At 7:30a I headed out to the hotel to meet my instructor, Walter, and lead him back home into our tangled corner of town (further complicated by road construction hell both on the main freeway and the country highway out front).  Had some confusion figuring out who Walter is but got that resolved and did the quick drive home and got setup.

First step is some paperwork and logbook review, some of it courtesy of the TSA.  Walter is a little leery, I have only 4.6 total instrument hours out of 300 total and all of that from private training and some basic BFR hood time.  But he feels a little better when he see's my 95 on the written and we talk a bit about where I'm at and what I want to accomplish.  What my logbook doesn't show is several 100 hours flying various flight-sims (combat and simulation).  Although not logable and not a "real" aircraft it does represent plenty of time translating the references supplied by the instrument into real world position and flight attitudes, something that is one of the basic building blocks of instrument flying.

Walter has about 5,000 hours including several years as a "freight dog" and some time ferrying everything under the sun across the Atlantic.  Walter is actually Austrian making it to the US via Germany where he originally started flying.  For being German he's actually pretty easy going ;-).

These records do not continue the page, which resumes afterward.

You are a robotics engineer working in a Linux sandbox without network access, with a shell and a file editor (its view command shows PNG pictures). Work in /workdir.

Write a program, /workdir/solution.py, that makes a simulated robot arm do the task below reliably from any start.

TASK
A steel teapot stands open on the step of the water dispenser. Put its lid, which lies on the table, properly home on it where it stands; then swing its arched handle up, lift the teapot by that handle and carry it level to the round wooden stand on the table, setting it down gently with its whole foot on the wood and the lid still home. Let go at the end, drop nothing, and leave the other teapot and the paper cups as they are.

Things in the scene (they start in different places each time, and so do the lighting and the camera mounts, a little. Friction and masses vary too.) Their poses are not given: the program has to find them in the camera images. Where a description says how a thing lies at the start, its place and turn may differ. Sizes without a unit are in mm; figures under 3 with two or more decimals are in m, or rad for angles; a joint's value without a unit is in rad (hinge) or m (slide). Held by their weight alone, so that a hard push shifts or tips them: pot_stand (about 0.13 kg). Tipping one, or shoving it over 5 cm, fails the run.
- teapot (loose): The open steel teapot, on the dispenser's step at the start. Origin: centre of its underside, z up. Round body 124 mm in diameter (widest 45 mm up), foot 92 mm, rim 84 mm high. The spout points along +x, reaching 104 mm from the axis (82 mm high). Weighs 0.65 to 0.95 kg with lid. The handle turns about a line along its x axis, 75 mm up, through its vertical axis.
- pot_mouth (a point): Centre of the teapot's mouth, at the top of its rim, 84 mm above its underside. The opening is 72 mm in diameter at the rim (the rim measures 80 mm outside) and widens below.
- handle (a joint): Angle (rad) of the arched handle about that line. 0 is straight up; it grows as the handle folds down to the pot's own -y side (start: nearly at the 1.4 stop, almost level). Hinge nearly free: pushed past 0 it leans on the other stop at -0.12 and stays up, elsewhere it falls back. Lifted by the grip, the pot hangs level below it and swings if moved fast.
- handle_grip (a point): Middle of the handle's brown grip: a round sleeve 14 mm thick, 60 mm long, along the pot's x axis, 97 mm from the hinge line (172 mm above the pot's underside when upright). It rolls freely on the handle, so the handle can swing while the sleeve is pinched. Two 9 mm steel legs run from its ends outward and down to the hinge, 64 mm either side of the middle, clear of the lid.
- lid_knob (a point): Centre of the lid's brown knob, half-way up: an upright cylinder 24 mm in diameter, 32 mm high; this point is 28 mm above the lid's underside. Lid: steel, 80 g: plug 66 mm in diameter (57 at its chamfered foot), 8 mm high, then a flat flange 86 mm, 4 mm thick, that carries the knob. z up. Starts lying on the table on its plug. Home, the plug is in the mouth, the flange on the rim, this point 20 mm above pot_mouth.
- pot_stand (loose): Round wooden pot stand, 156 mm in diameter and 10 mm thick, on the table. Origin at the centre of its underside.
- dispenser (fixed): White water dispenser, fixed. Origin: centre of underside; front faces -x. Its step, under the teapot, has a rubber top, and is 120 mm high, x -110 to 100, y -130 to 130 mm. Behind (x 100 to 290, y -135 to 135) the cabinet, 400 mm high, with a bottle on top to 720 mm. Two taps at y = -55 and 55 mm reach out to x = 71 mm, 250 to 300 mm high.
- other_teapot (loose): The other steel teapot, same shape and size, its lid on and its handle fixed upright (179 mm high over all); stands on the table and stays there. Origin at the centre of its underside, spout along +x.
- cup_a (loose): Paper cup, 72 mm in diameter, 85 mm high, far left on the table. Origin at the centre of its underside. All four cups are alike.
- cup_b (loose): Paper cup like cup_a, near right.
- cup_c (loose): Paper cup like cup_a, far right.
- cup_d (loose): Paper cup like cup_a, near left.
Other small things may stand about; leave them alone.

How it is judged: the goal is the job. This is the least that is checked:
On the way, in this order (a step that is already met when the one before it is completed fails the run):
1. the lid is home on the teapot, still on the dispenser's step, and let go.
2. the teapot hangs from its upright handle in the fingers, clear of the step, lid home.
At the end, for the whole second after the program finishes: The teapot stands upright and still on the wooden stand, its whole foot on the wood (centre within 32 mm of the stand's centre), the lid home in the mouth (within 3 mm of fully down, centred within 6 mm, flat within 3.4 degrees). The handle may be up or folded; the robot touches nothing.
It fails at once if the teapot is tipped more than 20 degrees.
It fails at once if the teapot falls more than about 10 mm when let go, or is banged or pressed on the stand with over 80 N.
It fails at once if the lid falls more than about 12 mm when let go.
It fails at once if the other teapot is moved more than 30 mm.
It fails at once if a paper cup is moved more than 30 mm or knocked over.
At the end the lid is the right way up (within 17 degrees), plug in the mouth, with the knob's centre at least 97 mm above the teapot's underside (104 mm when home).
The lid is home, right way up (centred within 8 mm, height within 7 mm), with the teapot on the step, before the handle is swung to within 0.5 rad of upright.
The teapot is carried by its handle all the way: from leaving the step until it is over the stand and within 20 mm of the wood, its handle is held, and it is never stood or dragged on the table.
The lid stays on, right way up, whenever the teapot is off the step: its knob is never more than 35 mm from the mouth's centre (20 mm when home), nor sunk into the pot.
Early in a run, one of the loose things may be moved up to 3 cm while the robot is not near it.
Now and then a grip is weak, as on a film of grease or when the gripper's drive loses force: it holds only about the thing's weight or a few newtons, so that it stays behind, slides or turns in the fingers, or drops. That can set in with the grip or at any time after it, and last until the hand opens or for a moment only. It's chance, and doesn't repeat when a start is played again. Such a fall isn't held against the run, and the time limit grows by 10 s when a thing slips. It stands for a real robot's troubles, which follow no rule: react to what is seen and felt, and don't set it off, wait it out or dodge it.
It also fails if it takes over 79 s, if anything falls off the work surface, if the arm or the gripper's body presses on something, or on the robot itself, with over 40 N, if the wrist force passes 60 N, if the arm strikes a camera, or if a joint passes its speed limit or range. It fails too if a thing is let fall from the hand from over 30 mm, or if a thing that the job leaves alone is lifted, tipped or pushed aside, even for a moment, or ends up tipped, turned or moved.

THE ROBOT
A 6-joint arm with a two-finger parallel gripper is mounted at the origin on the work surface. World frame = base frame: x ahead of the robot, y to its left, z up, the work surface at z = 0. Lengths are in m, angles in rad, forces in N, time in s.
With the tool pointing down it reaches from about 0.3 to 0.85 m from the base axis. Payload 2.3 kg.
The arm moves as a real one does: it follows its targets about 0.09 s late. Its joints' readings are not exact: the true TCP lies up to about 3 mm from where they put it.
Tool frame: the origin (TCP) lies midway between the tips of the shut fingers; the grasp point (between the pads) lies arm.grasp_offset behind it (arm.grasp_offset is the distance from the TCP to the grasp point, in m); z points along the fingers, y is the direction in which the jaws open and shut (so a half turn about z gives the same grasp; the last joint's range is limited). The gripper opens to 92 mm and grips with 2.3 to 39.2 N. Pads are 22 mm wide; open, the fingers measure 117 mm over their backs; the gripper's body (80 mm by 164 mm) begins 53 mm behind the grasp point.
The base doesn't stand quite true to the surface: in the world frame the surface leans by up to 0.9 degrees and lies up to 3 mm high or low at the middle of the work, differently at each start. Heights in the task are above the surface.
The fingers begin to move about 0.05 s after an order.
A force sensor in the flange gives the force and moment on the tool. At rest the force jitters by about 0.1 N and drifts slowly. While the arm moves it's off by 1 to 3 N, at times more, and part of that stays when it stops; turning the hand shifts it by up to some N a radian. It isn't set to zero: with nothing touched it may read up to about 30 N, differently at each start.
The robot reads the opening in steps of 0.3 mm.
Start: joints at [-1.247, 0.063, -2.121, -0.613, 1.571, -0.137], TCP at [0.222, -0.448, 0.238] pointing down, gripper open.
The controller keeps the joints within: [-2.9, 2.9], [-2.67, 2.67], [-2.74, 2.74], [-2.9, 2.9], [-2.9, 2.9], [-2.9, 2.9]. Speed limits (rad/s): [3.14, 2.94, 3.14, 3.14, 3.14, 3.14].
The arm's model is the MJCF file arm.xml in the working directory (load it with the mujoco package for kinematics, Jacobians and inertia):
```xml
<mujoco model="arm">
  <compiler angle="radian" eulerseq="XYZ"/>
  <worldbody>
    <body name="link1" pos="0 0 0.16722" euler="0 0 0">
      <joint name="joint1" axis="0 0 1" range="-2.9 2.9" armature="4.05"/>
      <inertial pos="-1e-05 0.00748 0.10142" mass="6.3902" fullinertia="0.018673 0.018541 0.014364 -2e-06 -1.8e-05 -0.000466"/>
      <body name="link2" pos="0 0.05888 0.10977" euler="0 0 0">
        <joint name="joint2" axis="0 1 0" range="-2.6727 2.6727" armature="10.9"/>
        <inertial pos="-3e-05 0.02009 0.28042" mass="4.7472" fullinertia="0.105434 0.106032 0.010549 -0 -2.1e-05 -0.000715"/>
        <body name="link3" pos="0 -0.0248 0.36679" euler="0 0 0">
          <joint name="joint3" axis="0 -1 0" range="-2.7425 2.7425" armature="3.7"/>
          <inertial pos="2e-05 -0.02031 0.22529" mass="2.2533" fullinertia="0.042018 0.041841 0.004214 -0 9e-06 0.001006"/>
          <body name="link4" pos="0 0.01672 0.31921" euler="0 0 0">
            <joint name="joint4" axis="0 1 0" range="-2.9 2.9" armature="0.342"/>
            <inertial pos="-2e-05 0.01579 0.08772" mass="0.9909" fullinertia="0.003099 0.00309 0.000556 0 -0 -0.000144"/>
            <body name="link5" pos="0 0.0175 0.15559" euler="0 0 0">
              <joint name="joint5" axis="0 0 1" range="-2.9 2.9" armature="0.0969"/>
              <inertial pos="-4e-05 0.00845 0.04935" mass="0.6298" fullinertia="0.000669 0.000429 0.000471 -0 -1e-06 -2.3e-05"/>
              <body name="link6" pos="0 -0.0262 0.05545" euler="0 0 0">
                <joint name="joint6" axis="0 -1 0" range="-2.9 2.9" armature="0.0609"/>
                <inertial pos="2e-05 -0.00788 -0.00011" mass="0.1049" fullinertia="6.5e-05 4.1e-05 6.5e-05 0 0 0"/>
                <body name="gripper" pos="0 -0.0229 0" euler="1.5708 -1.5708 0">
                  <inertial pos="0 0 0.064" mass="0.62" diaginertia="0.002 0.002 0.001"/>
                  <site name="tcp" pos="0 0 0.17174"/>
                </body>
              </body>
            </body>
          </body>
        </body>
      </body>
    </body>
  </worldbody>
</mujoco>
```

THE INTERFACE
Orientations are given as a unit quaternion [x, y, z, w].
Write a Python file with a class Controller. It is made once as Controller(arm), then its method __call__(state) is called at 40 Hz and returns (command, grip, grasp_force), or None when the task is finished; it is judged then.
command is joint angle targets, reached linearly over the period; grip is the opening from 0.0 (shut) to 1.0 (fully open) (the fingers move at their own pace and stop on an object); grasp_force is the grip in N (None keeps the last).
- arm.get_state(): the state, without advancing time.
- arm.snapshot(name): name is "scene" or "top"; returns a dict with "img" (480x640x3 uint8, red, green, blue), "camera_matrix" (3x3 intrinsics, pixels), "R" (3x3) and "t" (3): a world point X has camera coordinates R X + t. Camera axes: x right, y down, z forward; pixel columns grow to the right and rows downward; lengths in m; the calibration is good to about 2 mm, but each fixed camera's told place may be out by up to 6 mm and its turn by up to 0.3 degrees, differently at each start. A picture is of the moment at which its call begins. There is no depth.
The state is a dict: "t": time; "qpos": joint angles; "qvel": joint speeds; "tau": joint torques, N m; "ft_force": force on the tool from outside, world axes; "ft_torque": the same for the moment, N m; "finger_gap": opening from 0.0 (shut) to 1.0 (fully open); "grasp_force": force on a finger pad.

We do our TSA paperwork including getting a copy of my passport, he gives me my workbook and a few other handouts and we get down to business.  Next step is to drag in the procedure trainer which is a bit of a beast and get that set up.  Day one is mostly introduction and basic attitude flying and working out our reference speeds and power settings.  We do some basic attitude flying - holding headings, taking vectors, climbing and descending.  Normally this burns a good chunk of time but Walter decides pretty quickly that I have this down pat already and the advantage of 1 on 1 Part 61 training is you don't have to waste time where you don't need to.  We also talk a bit about VOR and GPS/RNAV navigation and approaches.  Since I have an IFR GPS Walter decides to start with GPS/RNAV approaches.  They are the most complex in some ways because of all the messing with the GPS but they are in some ways the easiest non-precision to fly.  The needle doesn't bounce around like a lot of CDI's do with "real" radio signals, and once setup there's no flipping of nav stations, no course reversals, no TO/FROM confusion, etc.

Given it's going to be a warm day we decide to head to the airport and get flying.  He gets a chance to walk around the aircraft, look at the panel, and otherwise kick tires.  I'm a little nervous because SuperMouse only has about 2 hours since coming back from maintenance on the slipped magnetos which was only 6 hours after coming back from getting an oil filter, 500 hour mag service and other bits.

We head out from Crystal to Maple Lake which has a VOR circling approach and a straight-in RNAV/GPS approach.  It is also the home of my planned examiner who's scheduled for Monday July 31st (coincidentally the last day my last flight review is valid).